This chapter provides guidance for carers on managing behaviour, which includes supporting positive behaviour, de-escalation of conflicts and discipline.

Children learn how to behave by watching, listening and talking to the adults who care for them. Children develop their morals and values from what they observe of how adults treat others.

Children need clear boundaries and consistent rules. You should have high aspirations of a child/young person placed with you and be clear about what is acceptable and not. However a restrictive, unsupportive, discouraging and punishing culture will result in children feeling unsafe and resentful and will lead to instability and disruption.

Using a trauma-informed approach you should at all times endeavour to:

  1. Listen to and empathise with children, respect their thoughts and feelings and take their wishes into consideration;
  2. Look for things that are going well, or any step in the right direction, and appropriately reward it;
  3. Use rewards in a creative and diverse way, specific to children's needs, capabilities and interests. This may mean that children are rewarded with toys, games, activities or monetary rewards. But all 'tangible' rewards should be accompanied by use of 'non tangible' encouragement and support - by you demonstrating to children that they have done well. Such 'non tangible' rewards include praising, smiling, touching and hugging children;
  4. Make sure that children and young people are aware of the things that they have done well. This should involve prompt verbal feedback, along with clear recording in the child or young person's file. All 'tangible' rewards should be clearly identified.

    Children usually benefit, early on, from rewards which may appear to outweigh that which is expected. This is normal; over time rewards can be more relevant as children's self-esteem and skills improve;

    For example:
    • Children who have few social or life skills and whose self-esteem and confidence is low may require forms of encouragement and reward which are intensive, frequent or even excessive in order to help/remind them that they are doing well and appreciated;
    • A child who has previously been unable to get up for school may be offered a present or activity for getting up on time for a few days;
    • However, it should also be borne in mind that some children cannot tolerate praise as it undermines the low perception they have of themselves. For these children smaller more specific praise is needed.

Over time, as children achieve what is expected, such rewards should be reduced or children should be expected to achieve more for the same or a similar reward.

It is important that you work with the team around the child to understand and support children and young people. You are not expected to manage what can be very challenging behaviour in isolation.  The Placement Plan will outline what has been agreed about how to support the child with needs in respect of their behaviour.

The referral information should contain a robust assessment of need that determines approaches to be taken, allowing you to decide, with your supervising social worker, whether the child would be a good match for you and your family.

Placement Plans, Care Plans and Looked After Reviews are central to the ongoing planning and evaluation of the support in relation to behaviour. The Fostering Service should ensure that you are given such information, which is kept up to date, to enable you to provide appropriate care for the child. You should have all the necessary relevant information held by the child’s social worker about a child's circumstances, including any significant recent events, to help you understand and predict the child's needs and behaviours and support the child within your household. The Fostering Service should follow up with the child’s social worker if the necessary information has not been provided.
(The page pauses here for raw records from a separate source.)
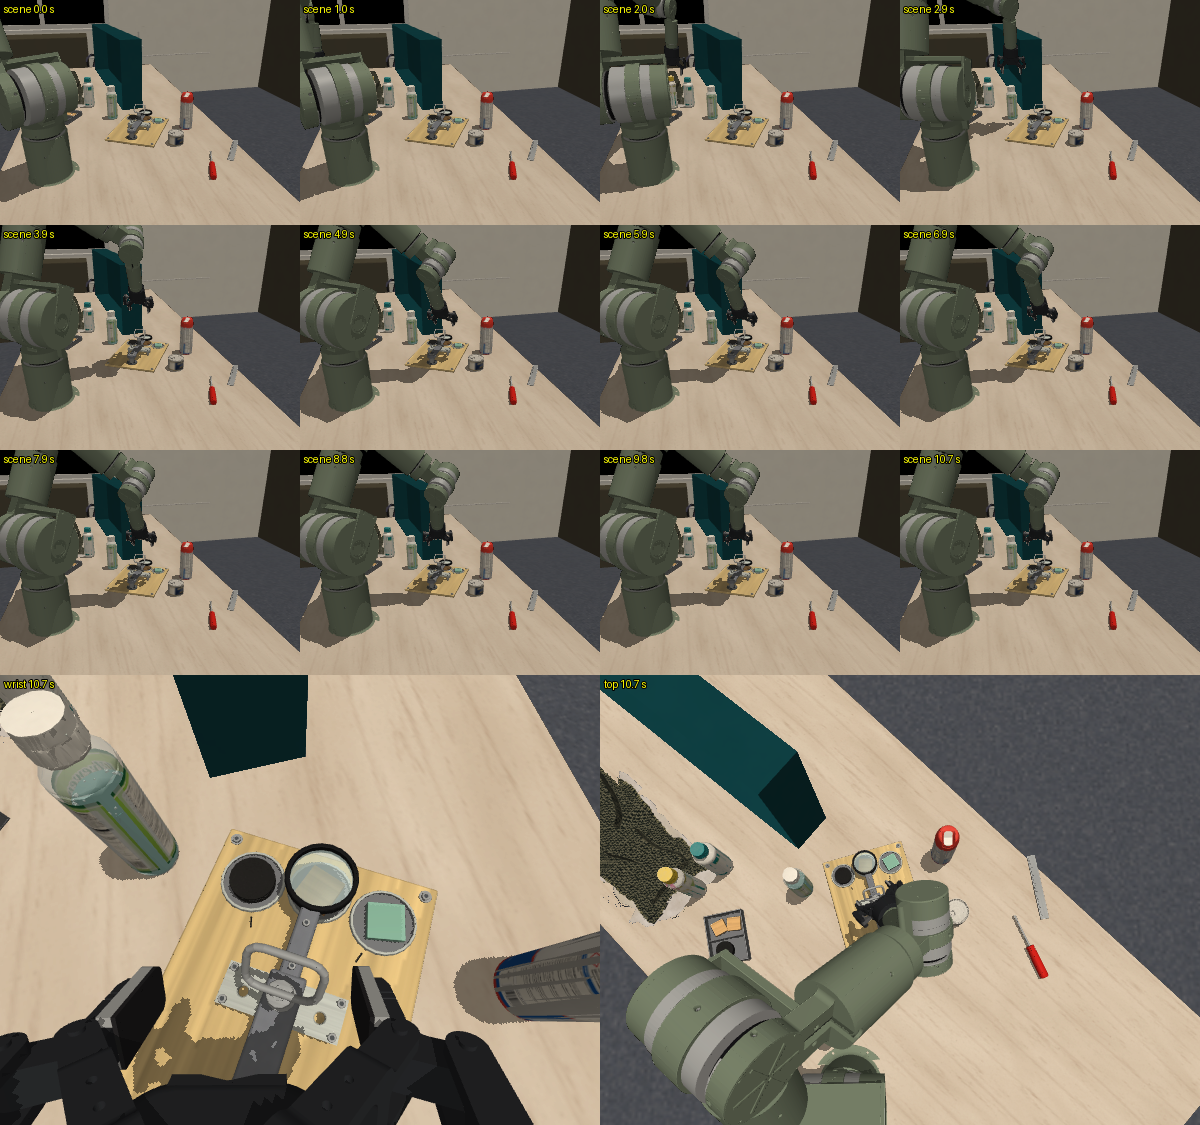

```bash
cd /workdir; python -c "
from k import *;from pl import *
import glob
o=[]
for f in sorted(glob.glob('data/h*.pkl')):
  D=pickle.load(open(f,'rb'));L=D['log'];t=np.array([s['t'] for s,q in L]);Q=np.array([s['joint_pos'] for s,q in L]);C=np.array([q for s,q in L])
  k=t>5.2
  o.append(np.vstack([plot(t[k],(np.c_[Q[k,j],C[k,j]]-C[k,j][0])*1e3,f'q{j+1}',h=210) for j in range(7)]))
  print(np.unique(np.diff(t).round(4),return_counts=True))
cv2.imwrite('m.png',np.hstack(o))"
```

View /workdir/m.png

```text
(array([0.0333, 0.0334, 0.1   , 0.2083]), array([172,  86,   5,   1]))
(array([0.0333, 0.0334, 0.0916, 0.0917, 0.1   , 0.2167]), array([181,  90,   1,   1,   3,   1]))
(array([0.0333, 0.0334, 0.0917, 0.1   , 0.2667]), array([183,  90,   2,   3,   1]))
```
When your foster child is new to your home they will not know or understand your rules unless you explain them. You may need to revisit this several times in the first few weeks. You will need to be mindful of the child’s background and early lived experiences when setting boundaries and expectations. The safer caring plan should be in place which the child should be aware of.

It is important that the child is treated consistently by everyone who is caring for them, particularly when there are two carers.  Effective communication between family members is crucial.

As the foster carer your role is to:

  • Provide a safe, caring environment;
  • Ensure that all children have opportunities to gain confidence and achieve their full potential;
  • Engage the child's participation in setting rules and consequences;
  • Ensure that all children and young people have the opportunity to develop skills in dealing  positively with  challenges in their lives;
  • Ensure that all children and young people understand how positive behaviour is recognised and rewarded;
  • Ensure that all children and young people are supported to understand the consequences of their actions and how they can maintain relationships and repair harm;
  • Ensure that you understand and share the principles of positive approaches to behaviour;
  • Accept the individuality of children and young people and celebrate the diversity of their backgrounds.

In order to support a positive behaviour approach multi-disciplinary support should be in place. You play an important part in the day-to-day life of a child, therefore good parenting, supported by training on trauma and behaviour management techniques and strategies, will enable you to achieve and develop a more positive relationship with the child and a more harmonious life and will enable the child to feel good about themselves.

Things that need to be in place to support a positive behaviour approach:

You should provide a home that promotes, models and supports positive behaviour. The culture of the household, generated by you as the foster carer, is crucial.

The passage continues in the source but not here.